HARTFORD, Conn. (AP) — Connecticut’s state auditors released a report Thursday that found repeated financial and administrative mistakes have been made at the Department of Children and Families and its various facilities.
The 76-page document examined fiscal years 2011, 2012 and 2013. It includes 25 recommendations for improvement from the auditors, including 15 that were included in a previous report released in 2013 and covered fiscal years 2009 and 2010.
“There were a lot of repeat recommendations,” said John Geragosian, the Democratic auditor of public accounts. “I think there are issues of management and oversight within the agency — some major, some less so.”
In both reports, Geragosian and Republican auditor Robert Ward recommended DCF come up with food inventory procedures to ensure free meals are only provided to employees who are entitled to receive them, such as workers supervising or providing direct care to patients.
The latest report, which focused on meals at DCF’s Albert J. Solnit Psychiatric Center for children in Middletown, found “some employees may be receiving free meals that they are not entitled to” because of an honor system in place.
The document also found unexplained large purchases of food in June of 2011 and 2012. While purchases of food in each of the previous 11 months for both years averaged $9,600, they jumped to $21,000 in June 2011 and to $20,000 in June 2012.

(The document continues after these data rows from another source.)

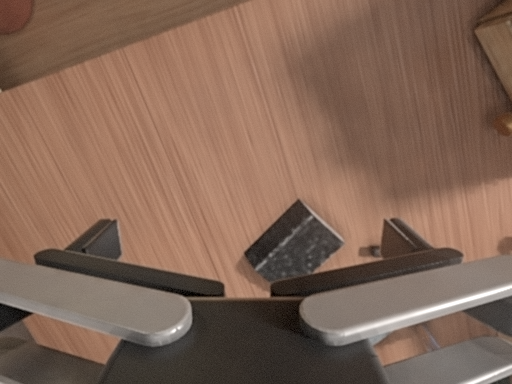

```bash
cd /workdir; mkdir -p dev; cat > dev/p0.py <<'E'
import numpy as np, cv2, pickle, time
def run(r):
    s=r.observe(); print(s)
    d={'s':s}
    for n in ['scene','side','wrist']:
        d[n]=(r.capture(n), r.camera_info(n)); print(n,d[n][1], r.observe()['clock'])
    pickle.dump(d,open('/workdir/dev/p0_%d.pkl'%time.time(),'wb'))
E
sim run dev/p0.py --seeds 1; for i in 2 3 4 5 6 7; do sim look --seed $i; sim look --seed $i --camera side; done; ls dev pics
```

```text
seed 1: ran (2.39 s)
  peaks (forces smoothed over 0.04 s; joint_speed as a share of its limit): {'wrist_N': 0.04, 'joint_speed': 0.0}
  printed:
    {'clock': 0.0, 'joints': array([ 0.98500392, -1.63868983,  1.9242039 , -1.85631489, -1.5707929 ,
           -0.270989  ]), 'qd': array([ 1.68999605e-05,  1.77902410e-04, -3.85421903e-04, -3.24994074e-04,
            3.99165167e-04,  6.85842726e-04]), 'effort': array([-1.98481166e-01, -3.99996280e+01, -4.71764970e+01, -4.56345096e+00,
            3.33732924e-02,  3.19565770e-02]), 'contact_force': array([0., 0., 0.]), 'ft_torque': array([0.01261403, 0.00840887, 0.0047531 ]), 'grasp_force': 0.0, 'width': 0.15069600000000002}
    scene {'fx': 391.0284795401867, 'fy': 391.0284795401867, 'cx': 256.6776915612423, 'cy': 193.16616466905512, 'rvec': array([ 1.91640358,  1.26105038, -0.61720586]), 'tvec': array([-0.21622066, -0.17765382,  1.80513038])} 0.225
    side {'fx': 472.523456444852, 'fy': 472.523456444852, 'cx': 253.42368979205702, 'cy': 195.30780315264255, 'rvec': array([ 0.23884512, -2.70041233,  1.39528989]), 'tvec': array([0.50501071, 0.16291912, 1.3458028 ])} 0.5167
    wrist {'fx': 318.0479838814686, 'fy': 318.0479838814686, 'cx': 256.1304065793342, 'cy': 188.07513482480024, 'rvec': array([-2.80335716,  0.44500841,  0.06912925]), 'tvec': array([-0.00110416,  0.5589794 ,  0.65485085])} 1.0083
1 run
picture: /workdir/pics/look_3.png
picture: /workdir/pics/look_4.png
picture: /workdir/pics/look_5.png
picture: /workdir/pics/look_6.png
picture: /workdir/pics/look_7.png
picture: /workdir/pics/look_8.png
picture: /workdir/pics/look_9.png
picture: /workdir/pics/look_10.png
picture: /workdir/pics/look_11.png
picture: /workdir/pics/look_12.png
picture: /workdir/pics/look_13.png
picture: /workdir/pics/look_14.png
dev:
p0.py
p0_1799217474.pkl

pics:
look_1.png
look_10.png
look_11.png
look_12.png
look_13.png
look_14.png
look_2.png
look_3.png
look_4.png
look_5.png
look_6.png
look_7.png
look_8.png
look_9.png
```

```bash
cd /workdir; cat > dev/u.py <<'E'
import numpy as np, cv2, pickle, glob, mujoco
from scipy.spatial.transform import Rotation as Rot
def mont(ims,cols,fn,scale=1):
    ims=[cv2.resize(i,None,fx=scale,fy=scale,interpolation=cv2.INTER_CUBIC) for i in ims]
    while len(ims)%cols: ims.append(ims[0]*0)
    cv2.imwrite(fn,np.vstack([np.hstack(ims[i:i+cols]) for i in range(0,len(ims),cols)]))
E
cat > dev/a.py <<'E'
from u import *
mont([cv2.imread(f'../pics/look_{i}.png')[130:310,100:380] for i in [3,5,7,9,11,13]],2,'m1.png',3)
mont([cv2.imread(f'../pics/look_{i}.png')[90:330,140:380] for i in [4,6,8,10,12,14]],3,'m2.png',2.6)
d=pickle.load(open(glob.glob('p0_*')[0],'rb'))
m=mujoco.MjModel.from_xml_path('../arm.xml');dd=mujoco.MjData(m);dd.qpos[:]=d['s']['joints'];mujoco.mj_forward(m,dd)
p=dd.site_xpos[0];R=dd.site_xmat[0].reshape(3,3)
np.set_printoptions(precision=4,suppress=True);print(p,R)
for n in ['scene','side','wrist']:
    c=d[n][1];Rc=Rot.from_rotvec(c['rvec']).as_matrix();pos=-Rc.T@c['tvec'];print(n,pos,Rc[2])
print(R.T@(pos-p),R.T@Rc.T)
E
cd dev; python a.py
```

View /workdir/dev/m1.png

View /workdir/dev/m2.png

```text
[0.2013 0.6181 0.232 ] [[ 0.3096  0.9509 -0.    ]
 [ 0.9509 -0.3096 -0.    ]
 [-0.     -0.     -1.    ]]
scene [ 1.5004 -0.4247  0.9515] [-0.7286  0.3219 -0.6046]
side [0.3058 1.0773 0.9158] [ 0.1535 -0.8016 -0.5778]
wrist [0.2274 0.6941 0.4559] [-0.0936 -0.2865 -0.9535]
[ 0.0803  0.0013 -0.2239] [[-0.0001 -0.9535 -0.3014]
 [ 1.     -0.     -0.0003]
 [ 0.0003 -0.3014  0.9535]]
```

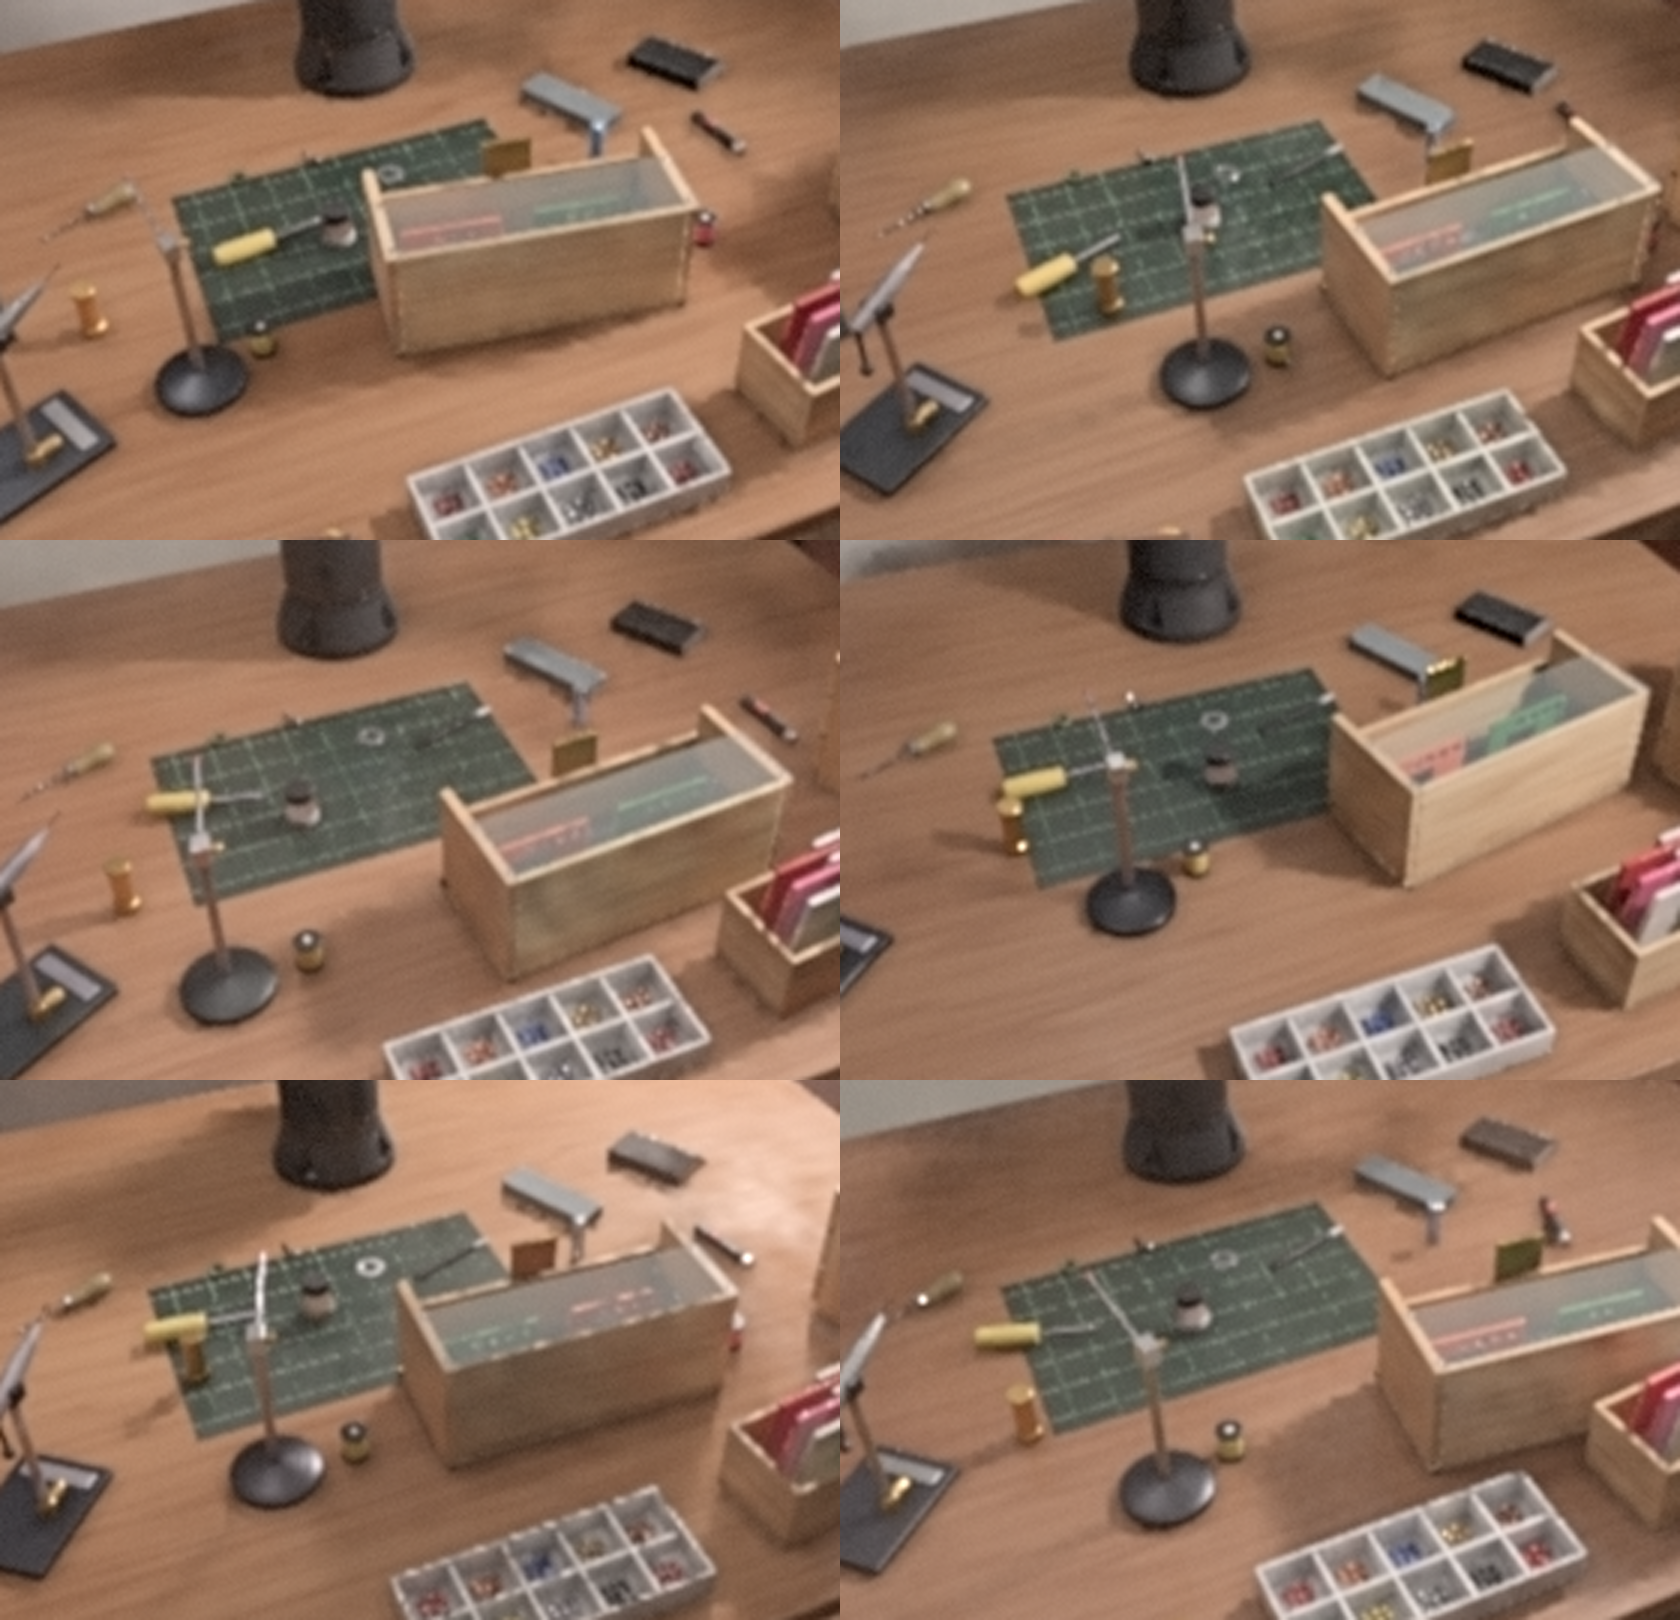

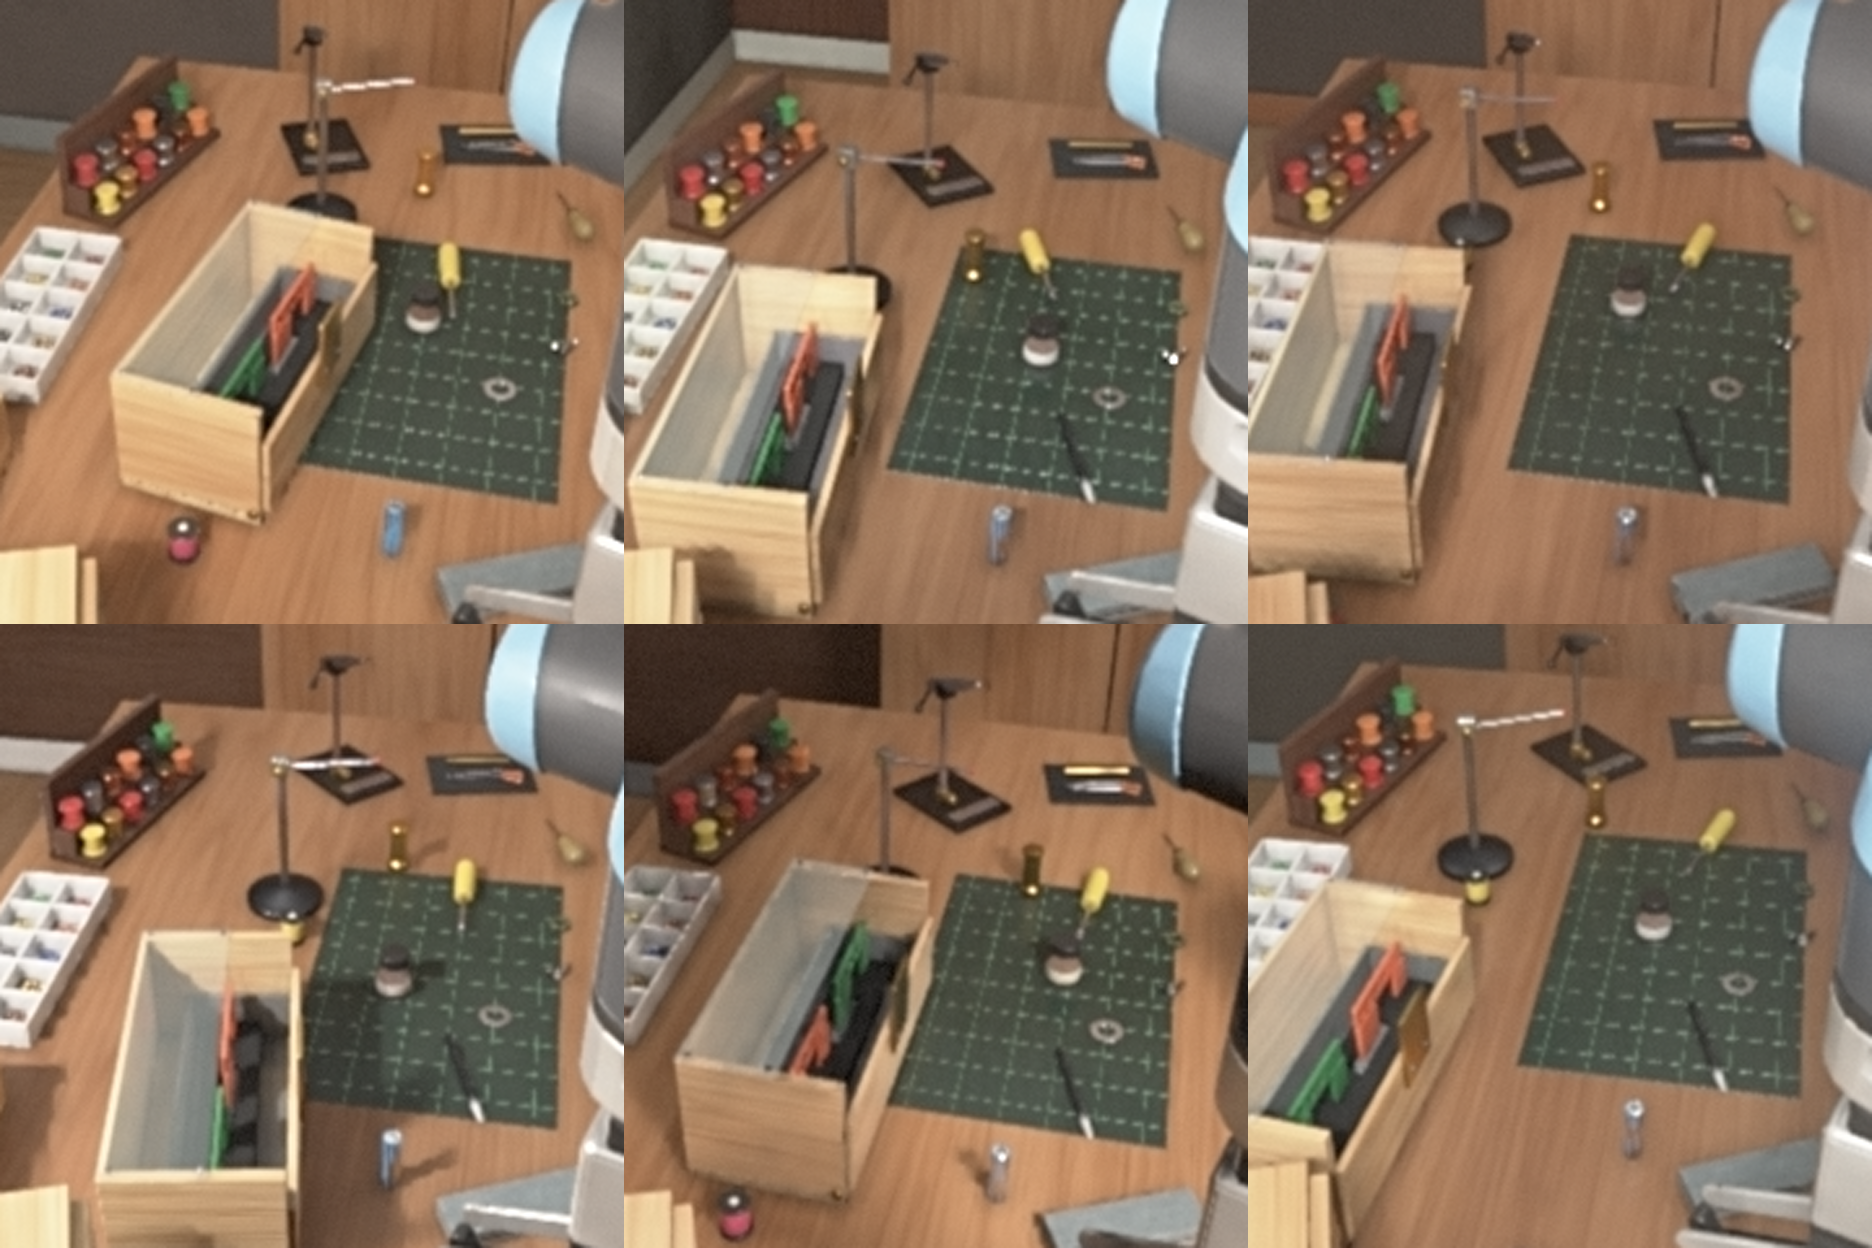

In response, DCF said it adopted new procedures for obtaining free meals at the Solnit center last year, to make sure only those workers entitled to free meals receive them. DCF said it also has developed a new spreadsheet to track meals provided at all of the agency’s facilities.
“Every meal is now tracked, and a monthly inventory report documents food supplies,” the agency said.
The report released Thursday highlighted a range of issues at DCF facilities, from a piece of missing fine art to a lack of controls concerning state-issued debit cards. The auditors also found in some cases that DCF employees were seeking mileage reimbursement for their personal vehicles when a state-owned car was available.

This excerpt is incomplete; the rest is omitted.